Creating Custom Form Markup Using Zend_Form_Decorator

Rendering a form object is completely optional -- you do not need to use Zend_Form's render() methods at all. However, if you do, decorators are used to render the various form objects.

An arbitrary number of decorators may be attached to each item (elements, display groups, sub forms, or the form object itself); however, only one decorator of a given type may be attached to each item. Decorators are called in the order they are registered. Depending on the decorator, it may replace the content passed to it, or append or prepend the content.

Object state is set via configuration options passed to the constructor or the decorator's setOptions() method. When creating decorators via an item's addDecorator() or related methods, options may be passed as an argument to the method. These can be used to specify placement, a separator to use between passed in content and newly generated content, and whatever options the decorator supports.

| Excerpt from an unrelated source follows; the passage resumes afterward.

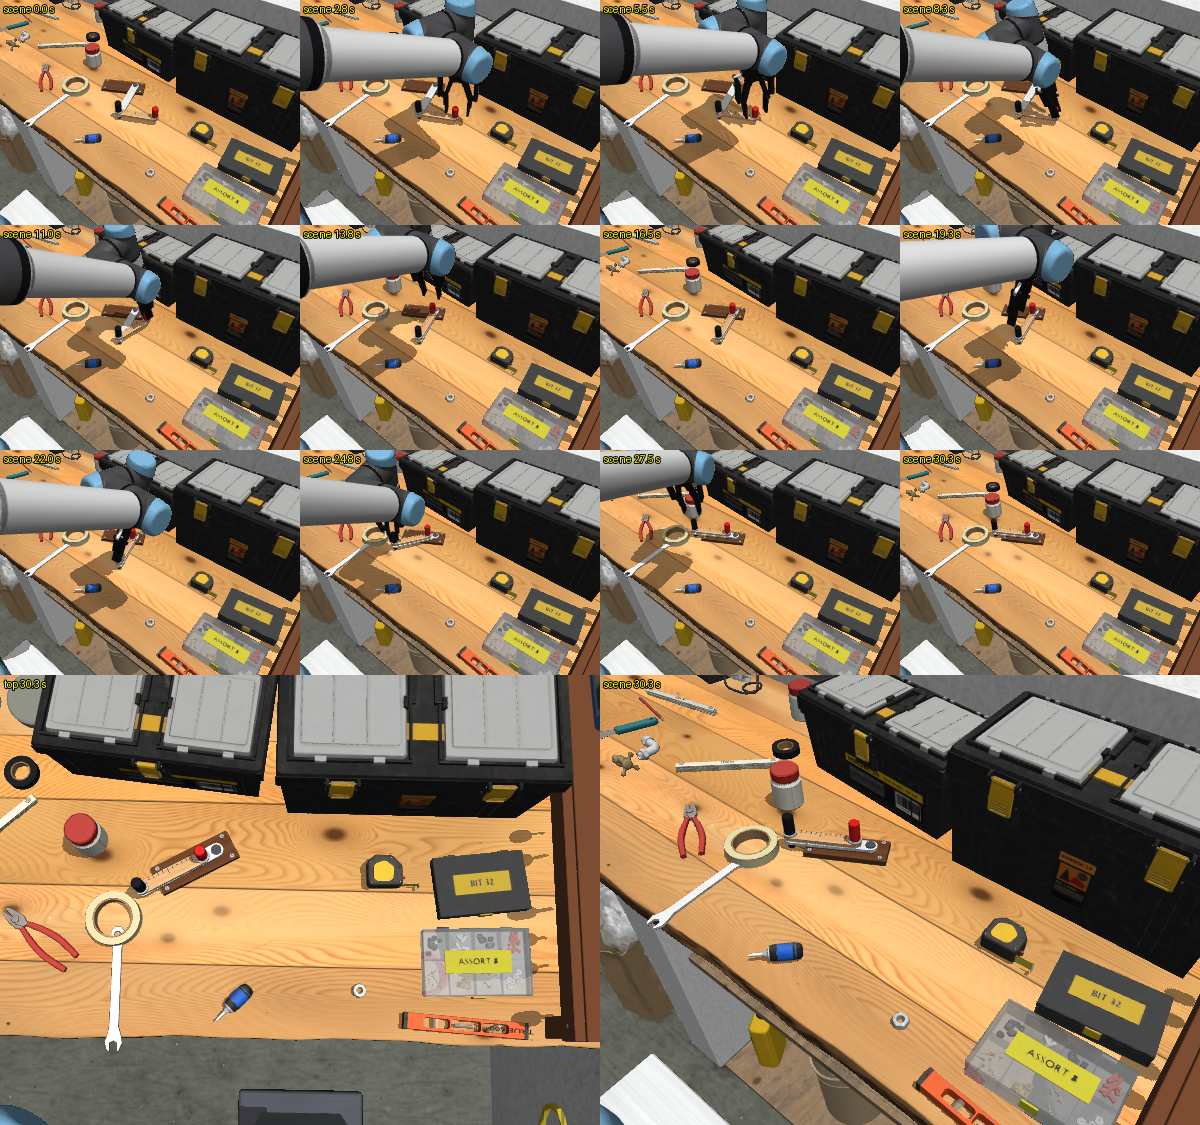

Before each decorator's render() method is called, the current item is set in the decorator using setElement(), giving the decorator awareness of the item being rendered. This allows you to create decorators that only render specific portions of the item -- such as the label, the value, error messages, etc. By stringing together several decorators that render specific element segments, you can build complex markup representing the entire item.

Operation

To configure a decorator, pass an array of options or a Zend_Config object to its constructor, an array to setOptions(), or a Zend_Config object to setConfig().

Standard options include:

  • placement: Placement can be either 'append' or 'prepend' (case insensitive), and indicates whether content passed to render() will be appended or prepended, respectively. In the case that a decorator replaces the content, this setting is ignored. The default setting is to append.

  • separator: The separator is used between the content passed to render() and new content generated by the decorator, or between items rendered by the decorator (e.g. FormElements uses the separator between each item rendered). In the case that a decorator replaces the content, this setting may be ignored. The default value is PHP_EOL.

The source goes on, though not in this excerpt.